Meet the Other Phone. Child-safe in minutes.

Meet the Other Phone.
Child-safe in minutes.

Buy now

Please or to access all these features

Other subjects

So embarrassed I wanted to die.

914 replies

Katkins17 · 23/09/2024 18:07

So I bought my shopping in Tesco...as you do....said thank you to the cashier when she gave me the receipt and my brain couldn't decide whether it wanted to say 'you're welcome' or 'no problem' so instead it shouted quite loudly to the cashier and the whole queue behind me ...

'YOU'RE THE PROBLEM'

I just stood there, with us all looking uncomfortable and not knowing what to say .... plus a few sniggers behind.

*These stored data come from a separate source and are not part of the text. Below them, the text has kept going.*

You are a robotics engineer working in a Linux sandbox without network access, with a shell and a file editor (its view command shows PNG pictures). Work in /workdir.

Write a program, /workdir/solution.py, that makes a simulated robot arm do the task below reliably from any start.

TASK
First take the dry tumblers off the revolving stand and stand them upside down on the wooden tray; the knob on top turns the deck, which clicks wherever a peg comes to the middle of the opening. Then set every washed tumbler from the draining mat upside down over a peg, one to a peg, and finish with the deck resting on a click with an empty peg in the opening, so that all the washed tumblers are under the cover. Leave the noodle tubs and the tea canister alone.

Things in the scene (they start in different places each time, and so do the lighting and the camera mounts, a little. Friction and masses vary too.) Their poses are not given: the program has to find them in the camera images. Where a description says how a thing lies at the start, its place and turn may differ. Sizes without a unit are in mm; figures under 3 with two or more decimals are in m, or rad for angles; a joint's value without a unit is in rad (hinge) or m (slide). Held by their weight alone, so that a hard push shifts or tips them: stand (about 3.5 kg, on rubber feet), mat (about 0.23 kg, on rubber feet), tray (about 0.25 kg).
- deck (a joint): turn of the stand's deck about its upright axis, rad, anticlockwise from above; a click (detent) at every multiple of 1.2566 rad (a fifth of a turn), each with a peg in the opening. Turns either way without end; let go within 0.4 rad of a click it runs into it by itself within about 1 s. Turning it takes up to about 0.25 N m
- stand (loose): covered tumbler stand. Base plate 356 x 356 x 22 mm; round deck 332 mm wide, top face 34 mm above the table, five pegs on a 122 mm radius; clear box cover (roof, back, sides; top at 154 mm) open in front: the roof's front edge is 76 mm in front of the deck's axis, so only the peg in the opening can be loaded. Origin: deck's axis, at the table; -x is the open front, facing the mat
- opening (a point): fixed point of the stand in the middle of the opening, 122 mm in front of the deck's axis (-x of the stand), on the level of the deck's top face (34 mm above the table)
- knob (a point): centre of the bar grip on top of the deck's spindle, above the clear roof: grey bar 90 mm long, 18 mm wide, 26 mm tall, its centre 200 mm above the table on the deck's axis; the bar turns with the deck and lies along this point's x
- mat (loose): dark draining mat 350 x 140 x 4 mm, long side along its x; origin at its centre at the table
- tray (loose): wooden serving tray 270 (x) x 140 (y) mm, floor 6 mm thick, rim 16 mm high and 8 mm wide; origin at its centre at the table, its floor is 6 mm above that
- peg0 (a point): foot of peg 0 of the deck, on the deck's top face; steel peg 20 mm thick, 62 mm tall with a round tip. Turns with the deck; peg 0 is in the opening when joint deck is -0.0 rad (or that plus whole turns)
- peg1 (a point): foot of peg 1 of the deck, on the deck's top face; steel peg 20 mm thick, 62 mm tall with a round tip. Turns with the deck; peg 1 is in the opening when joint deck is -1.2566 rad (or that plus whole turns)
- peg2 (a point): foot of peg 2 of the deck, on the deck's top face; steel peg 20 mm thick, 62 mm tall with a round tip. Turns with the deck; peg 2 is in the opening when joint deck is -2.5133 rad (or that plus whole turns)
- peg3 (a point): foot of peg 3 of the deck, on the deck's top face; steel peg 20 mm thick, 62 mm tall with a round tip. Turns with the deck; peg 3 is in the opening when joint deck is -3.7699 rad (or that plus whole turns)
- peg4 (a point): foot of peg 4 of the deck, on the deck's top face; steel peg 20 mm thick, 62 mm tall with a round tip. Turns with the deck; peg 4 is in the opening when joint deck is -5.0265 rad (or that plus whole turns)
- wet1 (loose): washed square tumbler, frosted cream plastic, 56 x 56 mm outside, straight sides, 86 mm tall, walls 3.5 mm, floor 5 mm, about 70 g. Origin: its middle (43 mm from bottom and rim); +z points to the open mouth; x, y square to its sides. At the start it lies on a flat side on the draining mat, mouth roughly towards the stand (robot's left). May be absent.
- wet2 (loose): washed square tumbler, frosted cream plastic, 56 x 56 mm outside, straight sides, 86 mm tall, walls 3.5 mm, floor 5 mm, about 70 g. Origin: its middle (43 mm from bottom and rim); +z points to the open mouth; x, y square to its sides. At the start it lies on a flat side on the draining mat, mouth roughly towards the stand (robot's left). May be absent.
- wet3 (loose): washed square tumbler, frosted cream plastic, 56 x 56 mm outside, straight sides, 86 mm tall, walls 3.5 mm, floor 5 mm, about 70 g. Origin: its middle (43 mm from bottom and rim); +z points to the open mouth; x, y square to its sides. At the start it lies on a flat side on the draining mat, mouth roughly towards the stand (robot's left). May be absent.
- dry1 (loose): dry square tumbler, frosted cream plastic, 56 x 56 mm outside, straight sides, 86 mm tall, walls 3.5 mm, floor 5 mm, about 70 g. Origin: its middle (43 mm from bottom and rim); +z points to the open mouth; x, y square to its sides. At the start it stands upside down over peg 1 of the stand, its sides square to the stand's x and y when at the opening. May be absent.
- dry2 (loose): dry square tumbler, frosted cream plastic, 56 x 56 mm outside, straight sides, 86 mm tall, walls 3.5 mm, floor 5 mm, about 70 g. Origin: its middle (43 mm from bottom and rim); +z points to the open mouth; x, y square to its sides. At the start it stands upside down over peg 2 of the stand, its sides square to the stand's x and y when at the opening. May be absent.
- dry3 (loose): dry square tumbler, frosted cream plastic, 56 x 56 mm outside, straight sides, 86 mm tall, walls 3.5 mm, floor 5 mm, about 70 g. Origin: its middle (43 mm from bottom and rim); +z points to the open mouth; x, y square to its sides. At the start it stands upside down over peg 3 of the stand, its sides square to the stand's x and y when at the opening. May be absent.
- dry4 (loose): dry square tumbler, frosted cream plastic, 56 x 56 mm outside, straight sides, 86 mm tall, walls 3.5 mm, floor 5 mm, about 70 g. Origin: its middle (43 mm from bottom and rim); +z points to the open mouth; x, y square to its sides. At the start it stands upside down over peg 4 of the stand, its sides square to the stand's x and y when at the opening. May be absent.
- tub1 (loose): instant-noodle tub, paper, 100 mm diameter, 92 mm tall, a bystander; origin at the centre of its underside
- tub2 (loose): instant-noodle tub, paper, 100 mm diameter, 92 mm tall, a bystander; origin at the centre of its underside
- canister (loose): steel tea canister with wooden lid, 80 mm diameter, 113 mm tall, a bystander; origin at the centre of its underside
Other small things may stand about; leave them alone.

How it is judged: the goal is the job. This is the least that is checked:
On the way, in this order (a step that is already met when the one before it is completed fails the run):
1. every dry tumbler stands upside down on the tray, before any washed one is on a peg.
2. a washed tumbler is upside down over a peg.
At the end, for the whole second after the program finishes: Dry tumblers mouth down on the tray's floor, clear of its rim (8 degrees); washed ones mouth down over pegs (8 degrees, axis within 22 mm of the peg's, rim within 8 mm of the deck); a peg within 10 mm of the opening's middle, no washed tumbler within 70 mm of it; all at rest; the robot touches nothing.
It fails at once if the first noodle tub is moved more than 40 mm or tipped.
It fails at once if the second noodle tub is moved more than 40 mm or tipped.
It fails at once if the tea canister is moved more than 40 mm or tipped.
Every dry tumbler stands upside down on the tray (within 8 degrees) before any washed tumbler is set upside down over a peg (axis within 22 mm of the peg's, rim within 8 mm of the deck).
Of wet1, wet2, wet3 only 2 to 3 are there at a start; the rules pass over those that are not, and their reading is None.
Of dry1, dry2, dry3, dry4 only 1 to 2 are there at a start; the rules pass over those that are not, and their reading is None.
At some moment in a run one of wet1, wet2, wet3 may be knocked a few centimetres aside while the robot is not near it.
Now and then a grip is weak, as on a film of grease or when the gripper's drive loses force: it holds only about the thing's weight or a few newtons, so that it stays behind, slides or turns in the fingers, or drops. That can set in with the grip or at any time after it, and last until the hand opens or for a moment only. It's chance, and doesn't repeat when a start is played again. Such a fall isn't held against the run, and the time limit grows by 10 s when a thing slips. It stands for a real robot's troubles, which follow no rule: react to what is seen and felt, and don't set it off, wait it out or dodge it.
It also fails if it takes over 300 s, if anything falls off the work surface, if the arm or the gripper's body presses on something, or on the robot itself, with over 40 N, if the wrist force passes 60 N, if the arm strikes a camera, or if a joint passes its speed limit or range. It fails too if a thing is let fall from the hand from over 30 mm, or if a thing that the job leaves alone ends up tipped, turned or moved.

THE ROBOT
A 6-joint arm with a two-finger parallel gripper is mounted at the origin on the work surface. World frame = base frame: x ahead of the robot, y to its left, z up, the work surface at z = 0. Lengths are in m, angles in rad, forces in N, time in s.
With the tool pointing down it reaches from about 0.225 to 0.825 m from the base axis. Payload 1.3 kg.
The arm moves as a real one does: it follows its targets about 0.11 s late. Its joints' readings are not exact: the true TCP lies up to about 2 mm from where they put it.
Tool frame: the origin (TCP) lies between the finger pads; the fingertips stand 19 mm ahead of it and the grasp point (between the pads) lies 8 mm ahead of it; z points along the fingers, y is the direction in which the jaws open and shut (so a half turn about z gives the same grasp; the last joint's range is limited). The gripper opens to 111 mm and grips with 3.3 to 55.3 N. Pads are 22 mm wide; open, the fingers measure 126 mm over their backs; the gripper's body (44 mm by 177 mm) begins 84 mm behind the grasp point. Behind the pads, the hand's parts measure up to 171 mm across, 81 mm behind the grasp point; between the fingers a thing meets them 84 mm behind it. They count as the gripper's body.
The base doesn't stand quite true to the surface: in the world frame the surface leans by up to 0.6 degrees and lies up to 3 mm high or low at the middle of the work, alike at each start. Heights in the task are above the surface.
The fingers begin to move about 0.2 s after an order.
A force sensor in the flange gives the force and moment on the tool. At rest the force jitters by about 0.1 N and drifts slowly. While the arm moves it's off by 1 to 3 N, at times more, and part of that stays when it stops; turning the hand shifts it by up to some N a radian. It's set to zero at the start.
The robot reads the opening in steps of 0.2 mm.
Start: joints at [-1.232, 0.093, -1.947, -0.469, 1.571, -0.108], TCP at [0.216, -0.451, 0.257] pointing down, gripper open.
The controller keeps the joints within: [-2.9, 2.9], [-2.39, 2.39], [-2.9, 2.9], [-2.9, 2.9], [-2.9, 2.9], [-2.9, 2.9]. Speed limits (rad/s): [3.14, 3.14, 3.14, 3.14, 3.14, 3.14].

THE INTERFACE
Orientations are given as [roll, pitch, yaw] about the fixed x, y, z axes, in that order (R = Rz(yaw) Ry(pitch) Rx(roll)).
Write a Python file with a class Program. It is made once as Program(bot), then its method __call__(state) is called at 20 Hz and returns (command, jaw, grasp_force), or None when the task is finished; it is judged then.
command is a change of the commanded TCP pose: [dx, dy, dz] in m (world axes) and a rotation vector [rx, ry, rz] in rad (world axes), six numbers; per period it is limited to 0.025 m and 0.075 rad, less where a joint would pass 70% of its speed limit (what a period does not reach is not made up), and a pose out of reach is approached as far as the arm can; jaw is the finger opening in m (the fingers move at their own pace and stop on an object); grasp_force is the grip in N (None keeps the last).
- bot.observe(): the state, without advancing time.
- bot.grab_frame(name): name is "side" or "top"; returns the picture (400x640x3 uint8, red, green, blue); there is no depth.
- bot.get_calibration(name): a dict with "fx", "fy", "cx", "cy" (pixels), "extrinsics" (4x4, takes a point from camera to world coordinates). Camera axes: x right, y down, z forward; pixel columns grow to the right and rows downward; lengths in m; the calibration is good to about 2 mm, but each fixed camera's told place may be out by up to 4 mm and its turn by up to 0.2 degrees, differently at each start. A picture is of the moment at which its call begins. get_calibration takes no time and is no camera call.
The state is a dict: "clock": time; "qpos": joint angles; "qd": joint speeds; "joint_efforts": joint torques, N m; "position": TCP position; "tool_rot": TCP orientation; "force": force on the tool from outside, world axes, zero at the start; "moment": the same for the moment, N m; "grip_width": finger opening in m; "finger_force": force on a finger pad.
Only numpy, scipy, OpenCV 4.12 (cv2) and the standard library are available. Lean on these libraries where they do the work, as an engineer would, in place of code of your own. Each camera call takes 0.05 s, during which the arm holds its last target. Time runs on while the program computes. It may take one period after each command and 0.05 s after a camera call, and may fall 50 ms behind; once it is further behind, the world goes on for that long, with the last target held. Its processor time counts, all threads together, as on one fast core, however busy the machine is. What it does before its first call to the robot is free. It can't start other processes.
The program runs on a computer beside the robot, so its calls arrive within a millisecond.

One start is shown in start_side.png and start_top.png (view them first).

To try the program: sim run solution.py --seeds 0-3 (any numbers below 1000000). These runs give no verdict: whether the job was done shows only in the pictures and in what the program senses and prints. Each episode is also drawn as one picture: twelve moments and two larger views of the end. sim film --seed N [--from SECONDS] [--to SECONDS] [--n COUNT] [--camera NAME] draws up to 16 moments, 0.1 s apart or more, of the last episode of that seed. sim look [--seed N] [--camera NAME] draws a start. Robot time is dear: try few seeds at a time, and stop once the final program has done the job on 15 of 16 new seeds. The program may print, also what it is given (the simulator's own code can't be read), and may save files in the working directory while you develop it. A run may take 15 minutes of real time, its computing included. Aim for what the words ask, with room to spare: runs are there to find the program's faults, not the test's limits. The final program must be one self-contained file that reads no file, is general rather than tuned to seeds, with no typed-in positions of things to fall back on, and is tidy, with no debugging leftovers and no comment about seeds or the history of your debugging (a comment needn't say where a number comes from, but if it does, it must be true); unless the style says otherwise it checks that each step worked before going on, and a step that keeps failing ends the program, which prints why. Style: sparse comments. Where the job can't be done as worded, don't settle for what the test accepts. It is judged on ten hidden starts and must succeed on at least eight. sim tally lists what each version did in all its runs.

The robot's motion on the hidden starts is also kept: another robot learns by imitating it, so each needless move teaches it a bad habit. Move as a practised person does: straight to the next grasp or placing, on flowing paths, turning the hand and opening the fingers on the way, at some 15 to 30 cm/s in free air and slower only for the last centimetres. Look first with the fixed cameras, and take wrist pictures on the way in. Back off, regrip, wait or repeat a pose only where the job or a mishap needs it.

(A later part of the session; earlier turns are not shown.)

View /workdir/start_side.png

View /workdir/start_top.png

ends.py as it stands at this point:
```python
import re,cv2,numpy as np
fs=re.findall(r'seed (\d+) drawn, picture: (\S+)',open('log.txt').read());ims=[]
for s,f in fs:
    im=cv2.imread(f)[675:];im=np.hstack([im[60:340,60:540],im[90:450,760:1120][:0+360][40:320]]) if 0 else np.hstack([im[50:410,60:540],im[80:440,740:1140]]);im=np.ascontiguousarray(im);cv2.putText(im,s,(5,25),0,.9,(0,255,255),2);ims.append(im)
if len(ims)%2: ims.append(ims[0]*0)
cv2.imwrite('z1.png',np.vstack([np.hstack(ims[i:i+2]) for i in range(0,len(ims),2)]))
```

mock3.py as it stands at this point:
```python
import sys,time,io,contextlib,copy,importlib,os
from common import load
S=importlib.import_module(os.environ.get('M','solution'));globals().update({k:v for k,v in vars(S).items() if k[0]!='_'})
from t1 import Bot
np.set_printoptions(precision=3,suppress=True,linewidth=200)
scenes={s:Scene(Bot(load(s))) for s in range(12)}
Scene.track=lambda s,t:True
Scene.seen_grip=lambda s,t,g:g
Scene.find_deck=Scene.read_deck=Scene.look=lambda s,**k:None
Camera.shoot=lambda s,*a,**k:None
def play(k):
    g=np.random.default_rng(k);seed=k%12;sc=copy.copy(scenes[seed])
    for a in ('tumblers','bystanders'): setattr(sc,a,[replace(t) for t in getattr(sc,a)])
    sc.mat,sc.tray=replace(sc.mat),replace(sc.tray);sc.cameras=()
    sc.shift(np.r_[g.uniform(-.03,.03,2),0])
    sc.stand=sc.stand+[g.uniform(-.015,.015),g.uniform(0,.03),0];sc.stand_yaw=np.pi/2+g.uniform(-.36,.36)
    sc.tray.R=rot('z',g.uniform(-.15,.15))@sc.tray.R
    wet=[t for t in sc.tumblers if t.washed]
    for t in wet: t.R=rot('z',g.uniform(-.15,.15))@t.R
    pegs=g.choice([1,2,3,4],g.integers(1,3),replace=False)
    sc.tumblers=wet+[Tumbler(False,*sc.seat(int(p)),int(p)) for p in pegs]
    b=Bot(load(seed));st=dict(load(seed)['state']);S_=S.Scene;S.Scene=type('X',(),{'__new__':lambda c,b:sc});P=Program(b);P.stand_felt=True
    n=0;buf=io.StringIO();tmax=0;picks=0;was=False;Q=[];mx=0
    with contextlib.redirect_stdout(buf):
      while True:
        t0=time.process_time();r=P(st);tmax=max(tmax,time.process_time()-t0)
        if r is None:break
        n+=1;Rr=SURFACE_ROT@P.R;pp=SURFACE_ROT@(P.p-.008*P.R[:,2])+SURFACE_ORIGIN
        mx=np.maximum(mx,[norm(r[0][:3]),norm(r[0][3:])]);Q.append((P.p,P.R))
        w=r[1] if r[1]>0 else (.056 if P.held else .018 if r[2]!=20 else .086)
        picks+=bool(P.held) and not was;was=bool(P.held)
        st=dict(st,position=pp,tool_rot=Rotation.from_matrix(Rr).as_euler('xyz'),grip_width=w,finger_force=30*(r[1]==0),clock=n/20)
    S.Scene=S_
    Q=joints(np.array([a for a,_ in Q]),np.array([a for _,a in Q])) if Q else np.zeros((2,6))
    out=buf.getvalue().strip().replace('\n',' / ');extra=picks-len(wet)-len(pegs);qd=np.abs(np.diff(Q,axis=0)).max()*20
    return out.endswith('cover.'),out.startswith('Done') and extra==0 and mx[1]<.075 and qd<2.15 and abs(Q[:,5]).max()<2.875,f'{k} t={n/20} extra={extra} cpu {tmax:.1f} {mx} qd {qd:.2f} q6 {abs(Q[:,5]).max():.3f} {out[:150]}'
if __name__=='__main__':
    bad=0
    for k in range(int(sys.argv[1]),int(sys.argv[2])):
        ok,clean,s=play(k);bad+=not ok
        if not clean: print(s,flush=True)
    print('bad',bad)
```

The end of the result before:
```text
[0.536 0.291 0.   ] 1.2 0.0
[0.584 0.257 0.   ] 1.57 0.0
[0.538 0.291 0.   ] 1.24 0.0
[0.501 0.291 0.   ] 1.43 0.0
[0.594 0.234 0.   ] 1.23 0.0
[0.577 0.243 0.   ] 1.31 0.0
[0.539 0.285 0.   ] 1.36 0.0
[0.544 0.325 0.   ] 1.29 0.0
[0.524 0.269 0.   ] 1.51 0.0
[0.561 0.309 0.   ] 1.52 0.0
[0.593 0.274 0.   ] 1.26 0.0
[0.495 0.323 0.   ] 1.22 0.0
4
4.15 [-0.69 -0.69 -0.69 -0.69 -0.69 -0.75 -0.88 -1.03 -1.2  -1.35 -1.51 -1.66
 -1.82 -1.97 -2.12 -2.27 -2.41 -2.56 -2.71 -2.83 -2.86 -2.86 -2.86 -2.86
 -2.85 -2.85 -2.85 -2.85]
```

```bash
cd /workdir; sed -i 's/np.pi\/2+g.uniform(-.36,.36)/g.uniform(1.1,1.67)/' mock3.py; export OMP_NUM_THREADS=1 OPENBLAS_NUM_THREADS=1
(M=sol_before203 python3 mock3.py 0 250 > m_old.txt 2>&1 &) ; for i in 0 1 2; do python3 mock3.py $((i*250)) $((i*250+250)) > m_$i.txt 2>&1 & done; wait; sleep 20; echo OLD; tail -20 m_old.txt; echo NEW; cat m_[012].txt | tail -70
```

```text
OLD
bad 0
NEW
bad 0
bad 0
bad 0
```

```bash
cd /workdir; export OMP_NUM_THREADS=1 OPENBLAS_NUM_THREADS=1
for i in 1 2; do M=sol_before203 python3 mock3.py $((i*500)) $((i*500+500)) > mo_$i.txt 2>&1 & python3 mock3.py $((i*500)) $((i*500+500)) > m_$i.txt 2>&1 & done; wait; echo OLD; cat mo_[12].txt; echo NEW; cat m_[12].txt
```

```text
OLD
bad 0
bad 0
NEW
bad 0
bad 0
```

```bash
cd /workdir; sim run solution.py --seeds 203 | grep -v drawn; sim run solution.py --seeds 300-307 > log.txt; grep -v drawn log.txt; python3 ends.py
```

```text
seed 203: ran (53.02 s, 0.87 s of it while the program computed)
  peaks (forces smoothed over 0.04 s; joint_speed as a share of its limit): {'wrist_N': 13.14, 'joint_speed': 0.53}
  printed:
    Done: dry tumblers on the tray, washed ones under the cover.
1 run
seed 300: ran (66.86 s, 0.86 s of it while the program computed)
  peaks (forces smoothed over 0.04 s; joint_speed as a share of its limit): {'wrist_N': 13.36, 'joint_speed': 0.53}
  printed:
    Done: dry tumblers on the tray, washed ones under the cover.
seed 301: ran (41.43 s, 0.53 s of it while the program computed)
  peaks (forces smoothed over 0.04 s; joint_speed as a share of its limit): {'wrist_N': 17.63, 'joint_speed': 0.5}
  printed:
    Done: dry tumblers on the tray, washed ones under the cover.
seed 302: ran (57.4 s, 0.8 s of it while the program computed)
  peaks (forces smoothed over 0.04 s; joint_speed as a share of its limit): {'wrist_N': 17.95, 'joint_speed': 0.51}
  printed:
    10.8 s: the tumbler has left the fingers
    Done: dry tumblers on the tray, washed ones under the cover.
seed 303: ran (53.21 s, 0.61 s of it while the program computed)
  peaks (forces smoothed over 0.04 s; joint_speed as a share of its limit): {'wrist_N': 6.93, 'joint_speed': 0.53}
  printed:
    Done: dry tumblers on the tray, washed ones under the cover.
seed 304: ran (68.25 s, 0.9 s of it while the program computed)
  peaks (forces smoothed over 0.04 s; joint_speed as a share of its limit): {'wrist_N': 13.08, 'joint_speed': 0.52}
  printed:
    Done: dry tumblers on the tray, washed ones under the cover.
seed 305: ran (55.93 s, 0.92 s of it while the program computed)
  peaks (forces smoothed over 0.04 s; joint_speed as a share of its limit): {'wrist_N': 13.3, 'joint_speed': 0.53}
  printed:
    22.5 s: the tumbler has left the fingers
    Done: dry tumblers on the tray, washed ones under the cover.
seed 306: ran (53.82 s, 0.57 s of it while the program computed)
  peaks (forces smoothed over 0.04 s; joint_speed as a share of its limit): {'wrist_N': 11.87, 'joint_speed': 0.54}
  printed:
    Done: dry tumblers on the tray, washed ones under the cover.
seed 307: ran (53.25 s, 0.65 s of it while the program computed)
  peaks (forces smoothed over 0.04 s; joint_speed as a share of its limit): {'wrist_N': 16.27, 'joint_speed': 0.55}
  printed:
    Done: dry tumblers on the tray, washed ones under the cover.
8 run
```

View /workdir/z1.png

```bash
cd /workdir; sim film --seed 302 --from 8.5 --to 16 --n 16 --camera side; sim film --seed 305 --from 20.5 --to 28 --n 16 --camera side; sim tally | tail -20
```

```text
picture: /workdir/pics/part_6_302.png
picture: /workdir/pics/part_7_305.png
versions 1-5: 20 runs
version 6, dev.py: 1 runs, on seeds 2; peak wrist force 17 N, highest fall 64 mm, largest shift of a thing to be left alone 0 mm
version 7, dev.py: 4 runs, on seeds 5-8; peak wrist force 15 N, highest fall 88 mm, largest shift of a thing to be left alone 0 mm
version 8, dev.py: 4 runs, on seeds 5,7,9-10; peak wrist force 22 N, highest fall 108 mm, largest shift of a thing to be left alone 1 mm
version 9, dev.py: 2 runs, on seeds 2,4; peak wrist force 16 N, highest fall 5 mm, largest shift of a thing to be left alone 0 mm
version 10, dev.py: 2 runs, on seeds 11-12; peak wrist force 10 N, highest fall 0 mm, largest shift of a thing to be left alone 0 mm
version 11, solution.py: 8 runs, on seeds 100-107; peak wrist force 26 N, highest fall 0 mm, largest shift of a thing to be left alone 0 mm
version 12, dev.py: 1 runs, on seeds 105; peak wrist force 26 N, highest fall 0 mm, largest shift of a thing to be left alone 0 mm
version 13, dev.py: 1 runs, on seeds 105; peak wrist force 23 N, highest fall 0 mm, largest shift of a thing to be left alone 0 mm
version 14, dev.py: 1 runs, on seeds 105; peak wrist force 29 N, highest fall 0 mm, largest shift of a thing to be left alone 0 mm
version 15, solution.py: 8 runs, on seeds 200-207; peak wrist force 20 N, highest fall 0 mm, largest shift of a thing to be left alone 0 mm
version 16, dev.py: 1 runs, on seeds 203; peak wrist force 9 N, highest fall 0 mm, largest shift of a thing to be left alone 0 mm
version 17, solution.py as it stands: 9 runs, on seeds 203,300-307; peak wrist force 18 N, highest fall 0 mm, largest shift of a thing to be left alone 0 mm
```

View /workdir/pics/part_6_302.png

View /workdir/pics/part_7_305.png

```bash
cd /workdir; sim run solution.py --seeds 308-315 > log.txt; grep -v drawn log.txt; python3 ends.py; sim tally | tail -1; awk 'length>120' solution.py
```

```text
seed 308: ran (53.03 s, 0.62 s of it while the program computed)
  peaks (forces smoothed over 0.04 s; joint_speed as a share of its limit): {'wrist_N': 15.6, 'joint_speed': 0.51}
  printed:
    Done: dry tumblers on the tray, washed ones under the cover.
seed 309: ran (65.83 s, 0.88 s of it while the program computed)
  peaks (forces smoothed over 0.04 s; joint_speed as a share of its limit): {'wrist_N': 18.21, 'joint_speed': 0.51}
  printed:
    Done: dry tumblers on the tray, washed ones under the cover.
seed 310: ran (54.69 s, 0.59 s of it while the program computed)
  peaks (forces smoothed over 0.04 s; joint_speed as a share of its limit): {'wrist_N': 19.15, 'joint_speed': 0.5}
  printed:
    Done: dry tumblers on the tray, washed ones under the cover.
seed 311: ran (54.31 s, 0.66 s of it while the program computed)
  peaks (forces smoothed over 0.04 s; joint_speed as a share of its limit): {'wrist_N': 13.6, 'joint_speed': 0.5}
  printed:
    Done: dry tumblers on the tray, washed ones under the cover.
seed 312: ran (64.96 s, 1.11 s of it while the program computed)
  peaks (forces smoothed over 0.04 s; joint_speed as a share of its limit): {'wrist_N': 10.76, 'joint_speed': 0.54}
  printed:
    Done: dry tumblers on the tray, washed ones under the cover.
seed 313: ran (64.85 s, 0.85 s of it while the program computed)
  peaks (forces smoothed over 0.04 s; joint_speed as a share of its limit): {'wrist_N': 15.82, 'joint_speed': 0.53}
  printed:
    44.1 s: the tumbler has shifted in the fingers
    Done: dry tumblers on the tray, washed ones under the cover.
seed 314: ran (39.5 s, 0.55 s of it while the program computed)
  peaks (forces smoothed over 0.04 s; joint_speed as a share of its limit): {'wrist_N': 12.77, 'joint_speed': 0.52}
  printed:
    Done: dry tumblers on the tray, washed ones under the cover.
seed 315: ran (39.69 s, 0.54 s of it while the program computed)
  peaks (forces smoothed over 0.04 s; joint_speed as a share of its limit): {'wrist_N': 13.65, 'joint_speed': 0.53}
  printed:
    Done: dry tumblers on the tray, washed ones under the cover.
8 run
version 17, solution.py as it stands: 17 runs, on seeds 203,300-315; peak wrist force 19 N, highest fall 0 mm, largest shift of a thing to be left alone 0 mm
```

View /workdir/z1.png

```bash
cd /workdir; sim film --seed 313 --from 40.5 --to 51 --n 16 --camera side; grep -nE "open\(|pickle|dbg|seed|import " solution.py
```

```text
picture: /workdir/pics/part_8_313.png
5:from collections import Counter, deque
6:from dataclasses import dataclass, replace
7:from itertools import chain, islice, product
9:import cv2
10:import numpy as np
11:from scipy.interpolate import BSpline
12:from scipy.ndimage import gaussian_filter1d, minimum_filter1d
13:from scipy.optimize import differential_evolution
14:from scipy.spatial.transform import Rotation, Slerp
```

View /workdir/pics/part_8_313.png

What is the worse thing you've said without meaning to ?????

OP posts:
HerkyBaby · 23/09/2024 19:58

I have to be really careful when using the phonetic alphabet as when I say Y Yankee as I was trained to do decades ago I am prone to say Y wankee…
And to add to my embarrassment over this I’ve just managed to add this fact to the wrong chat regarding Power of Attorney- given how serious that matter is I do hope it’s brought a smile to some stressed faces.

PoshHorseyBird · 23/09/2024 19:59

Texted my husband to say "stop giving the dog garlic bread he keeps fucking farting! It smells like something crawled up his arse and fucking DIED!!"
Then realised I'd not sent it to my husband but sent it to a rather posh client of mine. Luckily she did find it hilarious!

HazeBaze · 23/09/2024 19:59

HelloMiffy · 23/09/2024 18:40

In Spain as a child on holiday. Amazed to see the bulls running directly below our apartment,'causing absolute chaos

Races back to tell my parents, grandparents and siblings and meant to announce ' there's a load of bulls in the street all bucking and fighting!'

Actually said 'there's a load of bulls in the street all fucking and biting!'

This reminds me of when I was a child and saw a small dead fly in a roll of sellotape. My mum said it was probably a bit of fluff or something, but I replied with "no mum, it's definitely a fly, you can see it's testicles" (I meant to say tentacles.)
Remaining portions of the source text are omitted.